3) Meanwhile, throughout all this time we were being bombarded by a cavalcade of commentary on the liberal agenda and the socialism/fascism of such ideas and how they were being enacted. Naturally as a libertarian, I'm rather opposed to many federal operations. Certainly in the present forms. There were a few things enacted, such as protectionist trade measures, that I ardently opposed on principle. But when a big bill comes along to waste money and resources and it's pretty obvious that something like it will be passed, it seems sensible to ask first what can be done to pass the least harmful bill possible. For whatever reason, on health care it was decided that having individuals purchase insurance and health care themselves was too complicated for our idiotic public. Upon reflection of the above issues, perhaps this determination was correct. I am never quite sure if I am properly underestimating the intelligence quotient of my fellow citizens or not, but I tend to have a bit more faith in the collective wisdom of actual free markets (something we do not have on health insurance, health care or many other industries, such as cars and homes and banks) as a consequence of this routine underestimation. Rather than submit a plan or even amending the existing plan to introduce some level of market interventions into a market failure, we got "tort reform" as a major cost reductions issue that would somehow save the American consumer and the health care system. I am not a trained economist, but this does not pass the bullshit test. And it seems the CBO agreed (50B over 10 years is chickenfeed relative to the 2T per annum). I suppose you have to start somewhere, but if you wanted to be serious about cost savings, you should have started with "hey, Singapore spends 4% of its GDP on health care, I wonder how they do it..." or even "hey most of Europe covers its entire population for what we spend on old people and poor people....". Now the answers to those two questions vary wildly, but they don't get us anywhere near where the present bills winding their way toward passage are. I might find that something like EFCA was a scummy bill with some sort of non-governmental fascist overtones, but I'm looking at the health care bill, even versions with the so-called public option, and things like the climate bills, and wondering what exactly is supposedly so liberal and socialist about them. I think they're bad bills that won't amount to much. But they're no Karl Marx.

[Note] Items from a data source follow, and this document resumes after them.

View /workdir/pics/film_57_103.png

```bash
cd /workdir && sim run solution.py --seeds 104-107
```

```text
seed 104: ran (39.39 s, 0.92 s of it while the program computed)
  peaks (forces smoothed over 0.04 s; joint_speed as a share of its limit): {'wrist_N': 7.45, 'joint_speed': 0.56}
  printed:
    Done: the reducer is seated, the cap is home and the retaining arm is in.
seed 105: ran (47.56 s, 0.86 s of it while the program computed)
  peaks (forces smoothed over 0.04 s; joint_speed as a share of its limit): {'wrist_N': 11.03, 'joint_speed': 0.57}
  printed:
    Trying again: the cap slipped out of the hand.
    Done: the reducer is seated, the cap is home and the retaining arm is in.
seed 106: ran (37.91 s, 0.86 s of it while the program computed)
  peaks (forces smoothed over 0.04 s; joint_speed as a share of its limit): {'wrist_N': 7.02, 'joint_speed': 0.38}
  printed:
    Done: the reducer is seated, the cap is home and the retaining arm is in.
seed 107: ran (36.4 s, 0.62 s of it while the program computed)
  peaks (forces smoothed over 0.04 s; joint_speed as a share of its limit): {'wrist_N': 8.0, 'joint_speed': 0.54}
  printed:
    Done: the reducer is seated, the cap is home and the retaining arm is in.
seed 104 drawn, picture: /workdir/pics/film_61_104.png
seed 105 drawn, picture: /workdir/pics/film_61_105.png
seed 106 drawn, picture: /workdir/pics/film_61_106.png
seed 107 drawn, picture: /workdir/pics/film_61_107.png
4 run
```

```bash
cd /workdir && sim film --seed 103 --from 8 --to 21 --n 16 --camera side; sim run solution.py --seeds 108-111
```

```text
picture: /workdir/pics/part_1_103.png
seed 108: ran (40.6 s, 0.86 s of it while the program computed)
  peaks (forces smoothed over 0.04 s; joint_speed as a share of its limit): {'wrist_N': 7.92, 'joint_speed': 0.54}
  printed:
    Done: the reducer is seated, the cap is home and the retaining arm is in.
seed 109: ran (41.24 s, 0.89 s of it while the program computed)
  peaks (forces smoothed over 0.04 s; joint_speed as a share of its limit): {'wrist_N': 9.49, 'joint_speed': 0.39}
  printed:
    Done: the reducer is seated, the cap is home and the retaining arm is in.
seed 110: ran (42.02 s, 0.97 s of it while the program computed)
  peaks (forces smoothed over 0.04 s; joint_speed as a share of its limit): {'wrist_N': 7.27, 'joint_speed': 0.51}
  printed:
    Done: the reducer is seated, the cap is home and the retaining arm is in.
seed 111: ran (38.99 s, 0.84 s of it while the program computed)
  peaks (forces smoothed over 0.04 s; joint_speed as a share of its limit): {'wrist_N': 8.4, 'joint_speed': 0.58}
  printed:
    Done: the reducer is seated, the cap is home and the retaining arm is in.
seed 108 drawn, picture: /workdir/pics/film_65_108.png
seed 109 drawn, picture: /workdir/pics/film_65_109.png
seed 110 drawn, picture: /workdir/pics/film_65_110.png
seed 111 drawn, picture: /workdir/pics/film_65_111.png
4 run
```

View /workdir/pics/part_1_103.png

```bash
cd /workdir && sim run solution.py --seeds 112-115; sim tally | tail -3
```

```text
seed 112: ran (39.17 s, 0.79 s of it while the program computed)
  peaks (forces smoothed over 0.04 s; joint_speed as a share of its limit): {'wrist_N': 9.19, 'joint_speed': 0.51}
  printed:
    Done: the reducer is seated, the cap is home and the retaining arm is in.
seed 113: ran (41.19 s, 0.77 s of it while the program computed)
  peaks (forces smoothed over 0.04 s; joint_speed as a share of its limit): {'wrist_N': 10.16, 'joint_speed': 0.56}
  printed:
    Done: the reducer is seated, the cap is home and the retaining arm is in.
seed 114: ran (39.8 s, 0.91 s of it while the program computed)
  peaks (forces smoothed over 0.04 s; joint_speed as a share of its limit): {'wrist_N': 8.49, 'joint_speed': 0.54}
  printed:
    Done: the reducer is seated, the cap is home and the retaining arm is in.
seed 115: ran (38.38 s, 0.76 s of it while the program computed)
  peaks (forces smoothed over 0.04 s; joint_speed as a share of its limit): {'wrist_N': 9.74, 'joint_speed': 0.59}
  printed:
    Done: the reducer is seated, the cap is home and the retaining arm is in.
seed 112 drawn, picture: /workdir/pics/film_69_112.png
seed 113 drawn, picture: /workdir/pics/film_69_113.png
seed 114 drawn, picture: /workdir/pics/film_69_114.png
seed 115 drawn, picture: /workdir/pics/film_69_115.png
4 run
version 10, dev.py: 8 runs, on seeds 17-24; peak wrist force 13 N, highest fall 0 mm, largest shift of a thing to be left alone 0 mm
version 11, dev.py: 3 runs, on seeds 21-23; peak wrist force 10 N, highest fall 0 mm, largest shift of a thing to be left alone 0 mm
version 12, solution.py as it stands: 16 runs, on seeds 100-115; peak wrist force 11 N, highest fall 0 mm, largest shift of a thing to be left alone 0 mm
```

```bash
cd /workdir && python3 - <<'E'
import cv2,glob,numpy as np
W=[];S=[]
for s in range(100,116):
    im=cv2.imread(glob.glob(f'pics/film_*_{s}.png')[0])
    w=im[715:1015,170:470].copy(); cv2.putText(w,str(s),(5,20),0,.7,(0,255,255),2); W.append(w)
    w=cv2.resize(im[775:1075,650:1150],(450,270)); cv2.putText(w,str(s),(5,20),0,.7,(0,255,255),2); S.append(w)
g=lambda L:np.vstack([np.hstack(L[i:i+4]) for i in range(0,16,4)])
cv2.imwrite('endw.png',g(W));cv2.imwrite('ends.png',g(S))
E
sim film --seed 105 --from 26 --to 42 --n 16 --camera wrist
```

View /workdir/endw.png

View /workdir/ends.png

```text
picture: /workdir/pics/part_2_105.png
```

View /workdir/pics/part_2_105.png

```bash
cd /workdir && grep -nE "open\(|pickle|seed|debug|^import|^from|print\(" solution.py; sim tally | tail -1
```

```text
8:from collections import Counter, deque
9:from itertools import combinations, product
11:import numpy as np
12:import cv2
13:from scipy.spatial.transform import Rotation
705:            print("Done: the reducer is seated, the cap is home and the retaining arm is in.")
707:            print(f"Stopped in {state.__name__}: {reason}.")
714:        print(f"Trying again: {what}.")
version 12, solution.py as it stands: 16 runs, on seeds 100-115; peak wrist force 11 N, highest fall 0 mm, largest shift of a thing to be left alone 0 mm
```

What sorts of things ARE in the bills are in fact more suggestive of conservative viewpoints over liberal ones. For example, the destruction of the employer benefits system of health care and coverage seems like the core need to fix that system. You can go about it one of two ways: universal coverage for everybody for pretty much everything, like much of Europe does, or universal coverage for catastrophic things, over some trigger income amount or cost point and forced savings accounts for everything else, like Singapore does. One of the "high points" of conservatism is that it says that the way things are shouldn't be changed because that's basically the way people want it. Health care provided by employers is basically what people want, even though its completely without logic. So that's what the people are getting: a system that more or less entrenches corporate business advantages over small businesses and keeps the health care where it "belongs". Broken.
4) There's a host of foreign policy things that I'll get into later, pretty much all of which are the "liberal" version of neo-conservatism with a slightly more sane person at the helm of it (though still, I'm not sure it's better to be bombed by a belligerent buffoon and his party stooges or a non-confrontational intellectual and his party stooges). But since our foreign policy was, for the most part, known to be not undergoing huge substantive changes in advance, I'll save that for another time. What these horrible liberals did manage to get into play are things like this instead: abstinence only education and what amounts to a continued ban on abortion, excepting extreme circumstances (and there's some for whom even that is unlikely to be legally acceptable) for low income people and families.
5) Whatever people might think of libertarians, one reason I come to the ideology is the idea that it offers the most potential freedoms for people who would otherwise be oppressed, and the maximum ability and flexibility of a society to help its downtrodden and suffering, even if it still requires public means to do so (because of externality and free rider problems). In every one of these instances, I may have been opposed on some general terms to the overall bills being discussed. I wasn't opposed to these specific ideas, and aside from the more general "federalism" objections, I haven't seen any libertarian blogger who was. I think birth control and abortion and living wills are and should be voluntary decisions that individuals can make. If we are to consider them as issues of conscience, then individuals should be free to exercise that conscience themselves through whatever means they see fit (be that reason, faith, some amalgamation of the two, whether it rains or not the day they make up their minds, whatever). For example, if it is someone's belief that they would be killing a human being to have an abortion, they don't have to get one and no state agency should require it of them or compel a woman carrying a fetus to get an abortion at the request of someone else. Baring some contract law issue that I've overlooked, I'm pretty sure that nobody can legally obligate someone to have a child or an abortion. But we do have legal challenges which make it near to impossible for a woman who wants or in some cases even needs to have an abortion to get one. This decision is not respected and given equal legal treatment despite abortion bans being thrown out in court over a generation ago.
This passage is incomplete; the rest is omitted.